Latest revision as of 16:22, 30 April 2014

--D. Thiebaut (talk) 19:43, 28 April 2014 (EDT)


This lab deals with recursive functions, and solving problems recursively.


Program Name


  • Call your program lab13.py


Visualizing Recursive Factorial At Work


Create a copy of this simple example:

# factorial.py
# Demonstrates a recursive factorial function

def fact( n ):
    if n<=1: 
        return 1
    y = fact( n-1 )
    result = n * y
    return result


def main():
    n = int( input( "Enter a positive number: " ) )
    x = fact( n )
    print( "the factorial of %d is %d." % ( n , x ) )

main()


  • Run your program
  • It will prompt you for a number and will return its factorial.
  • Verify that it computes the correct result.
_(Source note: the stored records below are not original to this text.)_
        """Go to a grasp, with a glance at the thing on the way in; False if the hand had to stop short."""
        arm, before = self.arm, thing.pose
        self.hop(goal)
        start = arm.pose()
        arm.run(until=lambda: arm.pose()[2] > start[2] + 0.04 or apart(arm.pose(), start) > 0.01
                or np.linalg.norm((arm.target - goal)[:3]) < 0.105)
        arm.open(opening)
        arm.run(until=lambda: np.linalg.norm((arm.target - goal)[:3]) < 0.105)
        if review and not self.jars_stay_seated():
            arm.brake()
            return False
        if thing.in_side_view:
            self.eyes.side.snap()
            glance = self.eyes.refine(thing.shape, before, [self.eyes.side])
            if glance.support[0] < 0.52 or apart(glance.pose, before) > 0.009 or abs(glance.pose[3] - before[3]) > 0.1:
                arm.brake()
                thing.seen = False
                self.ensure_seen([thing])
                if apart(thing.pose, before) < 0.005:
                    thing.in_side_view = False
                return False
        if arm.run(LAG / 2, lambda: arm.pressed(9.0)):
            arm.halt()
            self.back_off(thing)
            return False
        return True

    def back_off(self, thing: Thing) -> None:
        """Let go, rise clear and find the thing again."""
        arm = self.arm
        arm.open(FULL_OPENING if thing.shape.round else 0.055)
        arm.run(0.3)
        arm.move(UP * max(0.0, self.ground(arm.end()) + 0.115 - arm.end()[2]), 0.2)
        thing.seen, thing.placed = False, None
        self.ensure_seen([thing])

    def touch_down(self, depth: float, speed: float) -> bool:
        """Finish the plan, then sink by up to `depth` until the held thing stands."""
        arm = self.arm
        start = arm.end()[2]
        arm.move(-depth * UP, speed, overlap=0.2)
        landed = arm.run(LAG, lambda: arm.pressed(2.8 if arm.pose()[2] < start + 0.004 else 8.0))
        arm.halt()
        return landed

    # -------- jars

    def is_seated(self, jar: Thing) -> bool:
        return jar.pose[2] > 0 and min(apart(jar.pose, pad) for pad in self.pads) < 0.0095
Below are some factorials numbers to compare your output to.
  1! =                    1
  2! =                    2
  3! =                    6
  4! =                   24
  5! =                  120
  6! =                  720
  7! =                 5040
  8! =                40320
  9! =               362880
 10! =              3628800
 11! =             39916800
 12! =            479001600
 13! =           6227020800
 14! =          87178291200


Visualizing, Step 1


  • Add print statements to your fact() function so that it will let you know exactly what it does. For example, before it tests to see if n is less than equal to 1, you could print:


     print( "fact function started.  Receives n =", n )
     print( "testing if %d is >= 1" % (n) )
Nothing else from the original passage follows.